I remember Benny Hinn (TV’s self-proclaimed prophet) three times predicting the return of Christ, even though the Bible says no man or woman knows when Jesus Christ will return. And knowing human nature it would be better that we don’t know, since we might wait till the end to “get right with God”. And nothing is said about Jesus coming as a thief in the night, that is at an hour when no one expects it, but the Bible says that is exactly when He will return and no one knows when that is (Matt. 24:43, Luke 12:39). He and many others have predicted the end of the world hundreds and times and hundreds of times they have been wrong.
So I have been repeatedly asked about this 2012. December 12th, 2012 to be precise. Some think it’s in the Bible, other’s think the Mayan calendar predicts the end of the world. Others say that is the year that the Jewish calendar runs out too. But do they?
First, let us take a look at the Jewish calendar. The Bible speaks of the end of the age, not the end of the world, so the world is not going to end, just the way in which the world runs today. This begins with the Millennium.

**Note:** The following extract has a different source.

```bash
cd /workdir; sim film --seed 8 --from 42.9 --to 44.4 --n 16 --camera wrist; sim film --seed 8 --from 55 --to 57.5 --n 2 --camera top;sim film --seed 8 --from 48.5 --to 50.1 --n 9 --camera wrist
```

Eschatology is the part of theology that addresses the end times and the final events in the history of the world and consequently, the final destiny of humans on the earth. Eschatology is Greek for last (eschatoc) days, plus theology (logy). The Hebrew (Jewish) calendar does not end in 2012. It is ongoing
The ancient Mayans predict the earth would end, and humanity along with it, on December 21st, 2012. The current Mayan calendar ends on this date and thus it is inferred (not by the remaining relatives of the Mayans) that this will be the end of the world. But the modern ancestors of the Mayans say they are sick of hearing about it and worn out by all the seekers of this myth. The Mayans themselves are unconvinced about any specific time that the earth will end, only when the next rains are coming. They compare it with our yearly calendar. Our calendar runs out on December 31st, each and every year, and their calendar was really no different than an actual calendar that we use today. It was created to keep track of the days of the years. That’s all. It has been exaggerated by a few local tales and some archeological evidence that lacks actual documentation.
Then there is the Bible Code, which is said to be hidden in the text of the Bible. It was said to be associated with Sir Isaac Newton, but Newton said in his 70’s that “Christ comes as a thief in the night, and it is not for us to know the times and seasons which God has put into his own breast”. He was said to have arrived at the year 2060 in a straightforward manner, but there is precious little documentation to support this either. The Hebrew calendar that we have today, as established by the Jews, will have the end of the age (not the world) at 2240. None of us will be here to see that, no doubt. So the Jewish calendar and the Bible Code are not scientific at all. In effect, they are extrapolating data to fit their own means, beside Jesus said no one will know of that day of His return and the end of the age.
The end of the world is not found to be in the Bible. A new heaven and new earth are. And when the new Jerusalem descends out of heaven (said to occur in the book of Revelation), then the earth obviously will not be destroyed, it will abide forever.
And now the new blockbuster movie, 2012. It will be a blockbuster, no doubt, but one that is severely lacking in historical, scientific or archeological evidence. The Mayan calendar is actually based upon a 5,125 year cycle, which in part consists of 25,800 cycles. So December 21st, 2012, strictly speaking, is not the end of the Mayan calendar, just the end of one of its cycles. Like calendars we use, ours expire annually on December 31st.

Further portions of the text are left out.